Q IS FOR QUANTITY
The problem with food and health can now be summed up in one phrase: ‘too much’. More than six out of 10 men and five out of 10 women in the UK are overweight or obese. Talk to medics such as cancer experts and they say it’s especially important not to put on weight around your middle — the dreaded middle-age spread.
How to lose it? ‘Eat less’ is obvious — but too simple. Increasingly, obesity experts think the environmental aspect of overeating also needs to be addressed.
In the 1990s, the phrase ‘obesogenic society’ — in which we in the West live — was coined. Everywhere you go there are encouragements to over-eat, from the sugar in breakfast cereals to ballooning portion sizes to the fat that is loaded into restaurant food to make it tasty. Then there’s the ever-increasing range of choice. Studies show that the greater the choice, the more you eat. All in all, unless you actively try to not eat too much, you are likely to do so.
Part of cutting back is simply to be more conscious about how easy it is to over-eat. One diet tip is simply to eat off smaller plates. We eat, apparently, according to the visual cue of portion size rather than satiety. Our bodies are good at recognising that we’re hungry but not so good at realising when we’re full.
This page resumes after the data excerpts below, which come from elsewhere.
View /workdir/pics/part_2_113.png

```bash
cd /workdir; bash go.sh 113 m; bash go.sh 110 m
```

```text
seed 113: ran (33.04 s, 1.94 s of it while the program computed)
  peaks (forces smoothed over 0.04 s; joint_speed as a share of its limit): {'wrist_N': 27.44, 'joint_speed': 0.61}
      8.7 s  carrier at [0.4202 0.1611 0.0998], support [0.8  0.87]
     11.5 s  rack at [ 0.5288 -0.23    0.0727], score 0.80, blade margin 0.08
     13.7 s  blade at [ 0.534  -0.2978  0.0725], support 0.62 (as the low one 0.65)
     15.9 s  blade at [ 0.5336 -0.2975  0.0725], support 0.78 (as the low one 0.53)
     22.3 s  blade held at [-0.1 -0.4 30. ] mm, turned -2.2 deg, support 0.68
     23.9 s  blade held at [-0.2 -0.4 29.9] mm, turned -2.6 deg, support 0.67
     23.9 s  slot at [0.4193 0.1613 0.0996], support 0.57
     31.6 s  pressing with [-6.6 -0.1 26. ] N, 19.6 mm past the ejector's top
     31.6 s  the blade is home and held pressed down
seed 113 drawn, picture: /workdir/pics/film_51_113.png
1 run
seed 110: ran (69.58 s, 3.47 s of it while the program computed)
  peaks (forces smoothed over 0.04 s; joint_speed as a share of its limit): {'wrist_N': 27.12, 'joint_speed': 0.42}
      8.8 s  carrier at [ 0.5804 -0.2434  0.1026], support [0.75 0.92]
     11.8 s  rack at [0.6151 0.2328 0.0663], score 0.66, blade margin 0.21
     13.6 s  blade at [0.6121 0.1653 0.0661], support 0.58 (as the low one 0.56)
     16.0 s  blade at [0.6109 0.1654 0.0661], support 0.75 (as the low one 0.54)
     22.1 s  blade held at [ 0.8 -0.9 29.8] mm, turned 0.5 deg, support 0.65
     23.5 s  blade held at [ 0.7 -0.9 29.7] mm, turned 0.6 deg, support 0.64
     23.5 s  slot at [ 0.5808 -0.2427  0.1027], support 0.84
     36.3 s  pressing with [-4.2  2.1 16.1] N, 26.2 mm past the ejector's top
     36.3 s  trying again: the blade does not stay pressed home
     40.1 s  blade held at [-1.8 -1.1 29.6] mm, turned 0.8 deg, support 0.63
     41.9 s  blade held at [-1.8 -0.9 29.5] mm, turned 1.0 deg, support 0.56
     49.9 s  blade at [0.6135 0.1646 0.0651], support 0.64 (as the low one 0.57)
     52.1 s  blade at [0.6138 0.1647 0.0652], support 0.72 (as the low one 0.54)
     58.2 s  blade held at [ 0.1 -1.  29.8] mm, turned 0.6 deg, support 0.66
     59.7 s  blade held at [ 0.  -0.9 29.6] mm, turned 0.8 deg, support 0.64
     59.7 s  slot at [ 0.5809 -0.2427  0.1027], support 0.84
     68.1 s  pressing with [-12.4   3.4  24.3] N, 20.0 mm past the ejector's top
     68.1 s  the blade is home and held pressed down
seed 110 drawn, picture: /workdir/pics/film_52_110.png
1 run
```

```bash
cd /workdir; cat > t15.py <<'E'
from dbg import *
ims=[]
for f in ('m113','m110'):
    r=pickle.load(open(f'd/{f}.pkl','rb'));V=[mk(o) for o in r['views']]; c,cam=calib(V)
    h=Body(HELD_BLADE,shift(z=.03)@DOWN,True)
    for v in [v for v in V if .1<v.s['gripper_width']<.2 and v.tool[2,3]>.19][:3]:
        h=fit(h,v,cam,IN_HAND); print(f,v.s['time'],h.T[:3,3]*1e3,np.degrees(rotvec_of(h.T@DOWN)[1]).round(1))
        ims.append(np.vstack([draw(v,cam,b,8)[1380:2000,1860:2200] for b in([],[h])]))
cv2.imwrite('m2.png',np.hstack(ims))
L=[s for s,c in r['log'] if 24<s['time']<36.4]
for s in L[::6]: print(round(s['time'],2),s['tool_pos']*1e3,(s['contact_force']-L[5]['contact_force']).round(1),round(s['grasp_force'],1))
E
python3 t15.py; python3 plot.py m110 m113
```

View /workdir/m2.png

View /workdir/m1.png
There’s also the question of not eating too much meat, in a world of scarce resources (it takes at least 7lb of grain to produce 1lb of intensively reared beef). Rachel de Thample’s timely tome, Less Meat More Veg, puts this into the context of how much protein we actually need (two pieces each the size of a pack of cards per day, she says) and gives good recipes to show how to eat less and better.